Die Feinheit der Graphitzeichnung ist dem Wesensmerkmal des großes Ganzen, dem Triptychon, strategisch geopfert, da der Künstler wohl in die noch nicht getrocknete Farbgrundierung seine biomorphen Motive vermutlich mit einem Bleistift eindrückt hat. Wird nun im getrockneten Zustand Graphit aufgetragen, mal intensiver, mal reduzierter, entsteht eine dunkle, oszillierende Farbhaut, die an schillernde Fischhaut oder an eine Ledertapete erinnert. Das Papier hat durch die Bearbeitung des Künstlers gänzlich seinen Charakter verloren und hat sich in ein neues Material verwandelt, das zu berühren und zu fühlen das genuine Interesse des Betrachters scheint. Wir sind ja nicht nur Augenmenschen, sondern haben auch noch andere Sinne. Da ist die Hand recht schnell versucht, den Werkstoff zu ergründen, so vielfach erlebt auf der paper positions berlin.
Es ist eigentlich folgerichtig, dass der Bildhauer Daikoku wie auch schon weitere Bildhauer/Künstler aus meinem Galerieprogramm wie Ursula Sax und Gil Shachar –um nur zwei zu nennen –, mit der Papierarbeit in den Raum geht.
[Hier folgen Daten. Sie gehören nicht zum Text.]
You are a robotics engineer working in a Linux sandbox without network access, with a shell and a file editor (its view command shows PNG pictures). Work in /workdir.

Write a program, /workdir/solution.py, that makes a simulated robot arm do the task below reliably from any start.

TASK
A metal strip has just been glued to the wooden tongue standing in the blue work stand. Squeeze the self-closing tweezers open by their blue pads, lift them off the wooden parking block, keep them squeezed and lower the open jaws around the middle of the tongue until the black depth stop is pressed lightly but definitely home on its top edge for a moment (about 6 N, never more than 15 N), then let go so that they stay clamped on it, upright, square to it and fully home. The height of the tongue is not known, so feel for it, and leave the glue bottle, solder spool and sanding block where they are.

Die Vielfalt seiner neuen Werkgruppe ist in RGB konzentriert. Sie zeigt sich zudem auf vielfältige Weise bei den einzelnen kleineren Blättern. Entweder treppen sie sich ab, formulieren eine Zick-Zack-Form, da die Faltungen horizontal ausgerichtet sind, es entstehen strenge orthogonale Gitter, oder es sind Faltungen innerhalb des Papierfeldes erfolgt, die nicht bis zu den Kanten durchgehen und eine ganz eigene 'Landschaft' von Erhebungen und Vertiefungen im Papier erzeugen.
Der Kosmos dieses neuen Arbeitsfeldes wird gerade durch den Künstler ausgelotet. Es ist erst der Anfang!
Die aktuelle Einzelausstellung von Takayuki Daikoku im Straßen-Salon wird im nebenliegenden Galerieraum begleitet von der Einzelausstellung Lumière von Hitomi Uchikura. Auch diese Künstlerin zeigt eine Werkgruppe, die auf Papier gründet. Ein anderer künstlerischer Ansatz ist zu erleben, und doch zeigen beide Künstler, wie sehr Papier als künstlerisches Material und Inspirationsquelle in der japanischen Kultur verhaftet ist.